Diese beklagenswerte Mentalität ist endlich überwunden. Der Absturz einiger russischer Raketen auf das Gebiet der Republik Moldau war wohl das letzte überzeugende Argument dafür, dass das Land robuste Streitkräfte braucht. Erstmals sieht der Haushaltsentwurf für 2023 eine Erhöhung des Verteidigungsetats um 75 Prozent für den Kauf mehrerer Flugabwehranlagen vor. Es ist nicht genug, aber es ist ein Anfang.

2023 - es gibt kein Zurück  

Im Jahr, das nun zu Ende geht, hat die Republik Moldau - neben der Ukraine, die für ihre eigene Freiheit und die ganz Europas kämpft - den Status eines EU-Beitrittskandidaten erhalten. Im Jahr 2022 beschleunigte sich in der Republik Moldau die Geschichte plötzlich, brachte uns mitten in dramatische Situationen, zeigte uns den Preis für Unabhängigkeit und Freiheit, zwang uns, die Frage zu beantworten: Sind wir bereit, sie zu verteidigen?

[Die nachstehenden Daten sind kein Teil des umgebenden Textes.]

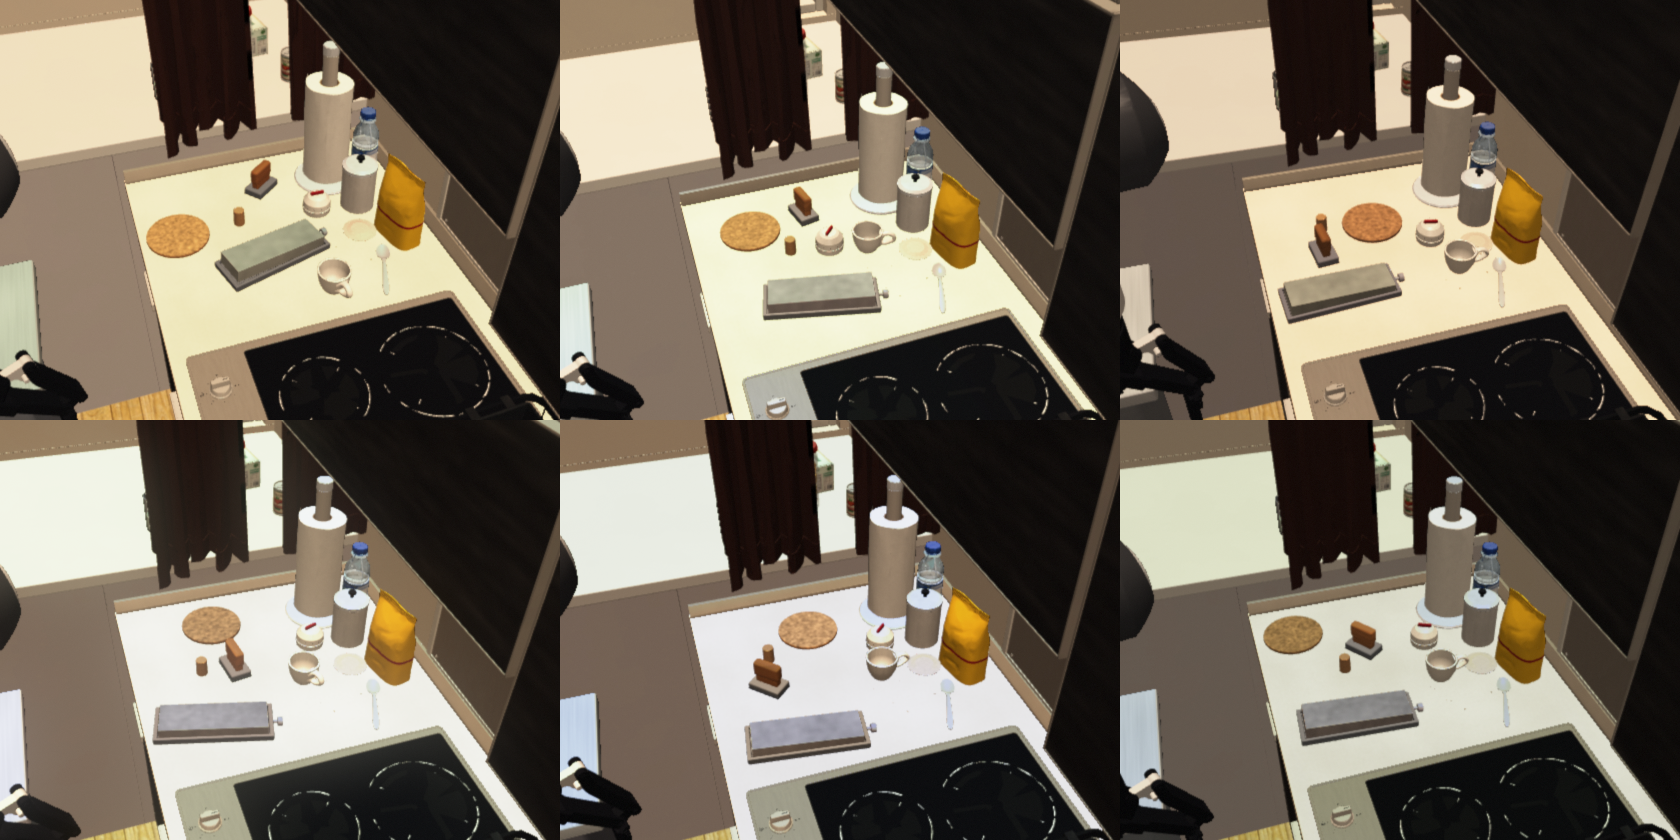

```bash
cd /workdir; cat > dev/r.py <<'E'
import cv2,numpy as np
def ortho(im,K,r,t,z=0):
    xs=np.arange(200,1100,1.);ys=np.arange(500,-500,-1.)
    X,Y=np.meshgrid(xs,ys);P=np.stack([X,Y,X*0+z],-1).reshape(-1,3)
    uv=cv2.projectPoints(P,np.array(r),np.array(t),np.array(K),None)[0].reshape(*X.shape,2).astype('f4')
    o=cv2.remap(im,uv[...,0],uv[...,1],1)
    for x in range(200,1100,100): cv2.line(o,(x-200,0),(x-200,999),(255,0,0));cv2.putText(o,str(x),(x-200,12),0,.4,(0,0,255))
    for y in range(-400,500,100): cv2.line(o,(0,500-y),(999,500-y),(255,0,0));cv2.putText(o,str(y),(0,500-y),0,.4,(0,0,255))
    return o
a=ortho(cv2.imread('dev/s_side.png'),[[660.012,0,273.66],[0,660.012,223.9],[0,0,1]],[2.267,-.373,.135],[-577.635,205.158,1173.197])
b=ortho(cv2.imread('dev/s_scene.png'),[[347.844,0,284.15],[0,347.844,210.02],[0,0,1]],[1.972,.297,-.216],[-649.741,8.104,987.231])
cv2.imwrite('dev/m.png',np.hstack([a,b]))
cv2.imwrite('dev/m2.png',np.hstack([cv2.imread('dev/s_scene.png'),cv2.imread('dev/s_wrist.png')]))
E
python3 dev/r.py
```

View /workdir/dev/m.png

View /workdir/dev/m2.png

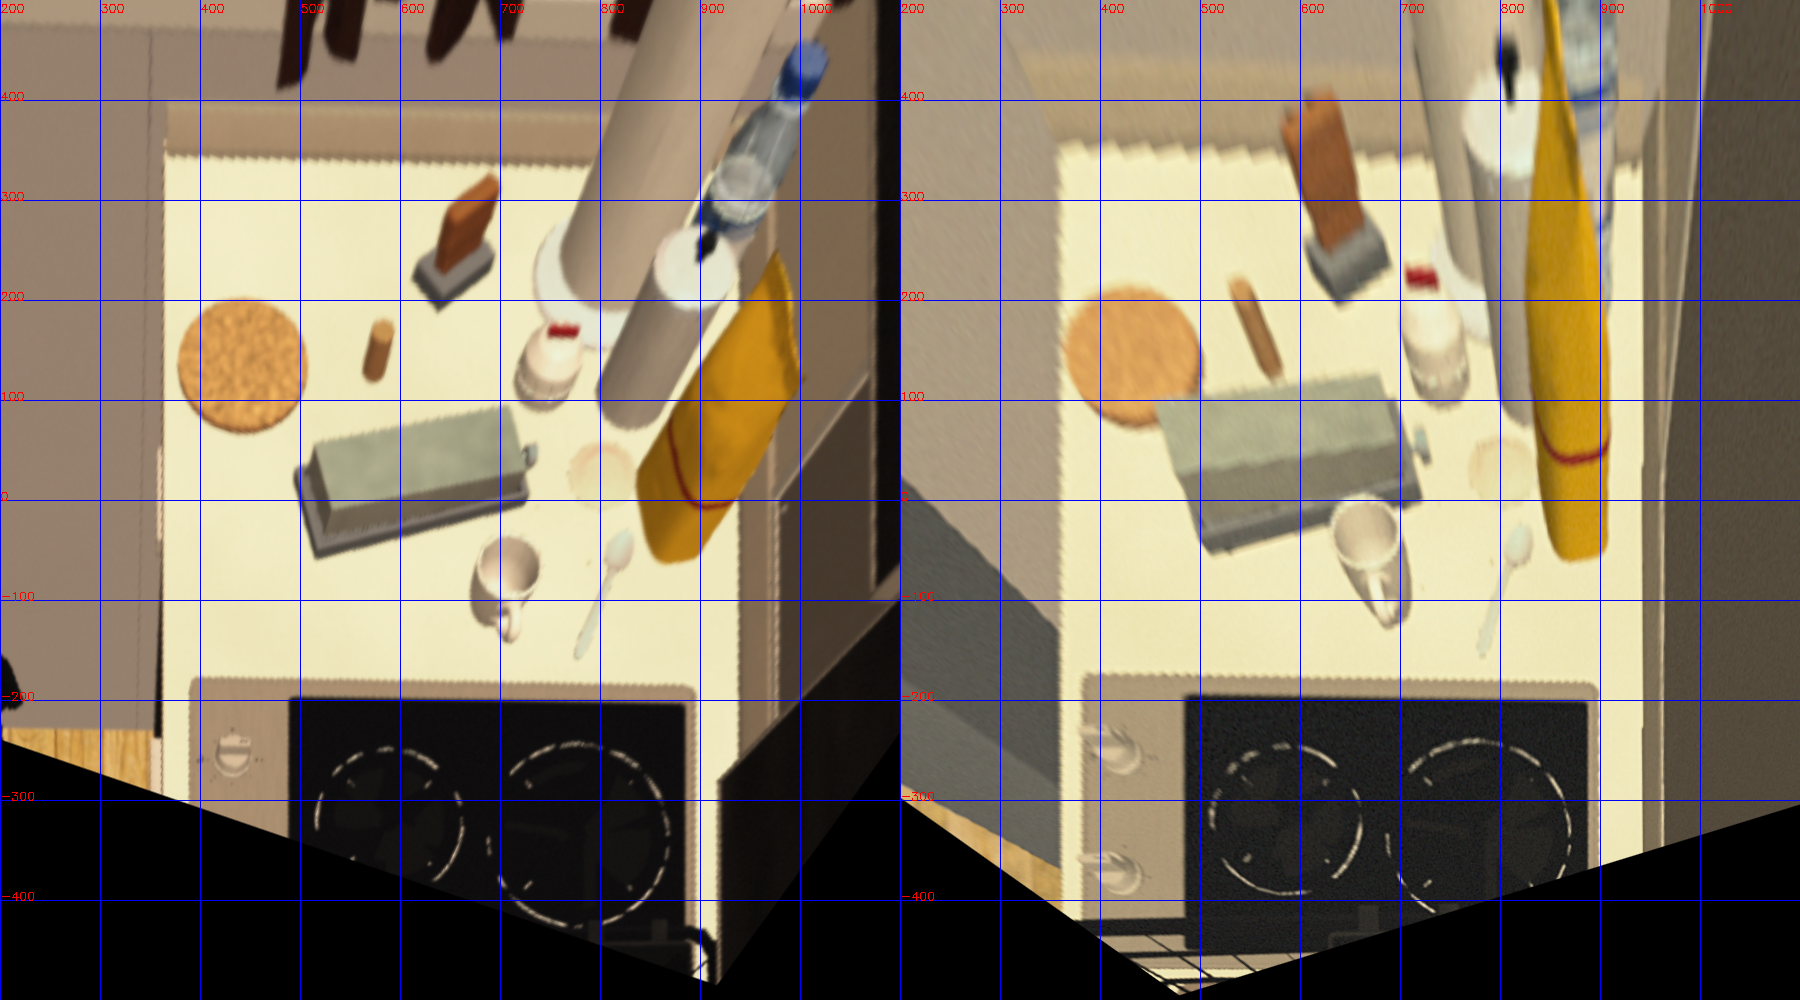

Das Verbot pro-russischer Propagandasender krönt einen Weg der Bewusstseinsfindung, den die Republik Moldau und ihre Führung unter dem Druck einer großen existenziellen Bedrohung gegangen sind - von der immer schwächer werdenden Hoffnung, dass die Neutralität Schutz bietet, bis hin zur Notwendigkeit, sich klar zu entscheiden, auf wessen Seite man steht. Zwischen Krieg und Frieden, zwischen Wahrheit und Lüge, zwischen Demokratie und Tyrannei gibt es keinen Mittelweg. Dieser Kurs muss 2023 gefestigt werden. Es gibt kein Zurück. Ein Racheakt Russlands gegen die Republik Moldau würde die Vernichtung dieses Staates und seines Volkes bedeuten.

 

Vitalie Ciobanu gehört zu den bekanntesten Schriftstellern und Publizisten der Republik Moldau. Er ist Präsident des moldauischen PEN-Clubs.

Mit der Kolumne "Mein Europa" bietet die DW Persönlichkeiten aus dem Kulturleben und der Wissenschaft Mittel- und Südosteuropas Raum, ihre persönliche Sicht auf europäische Themen darzustellen. "Mein Europa" zeigt diverse Perspektiven auf und soll zu einer demokratischen Debattenkultur beitragen.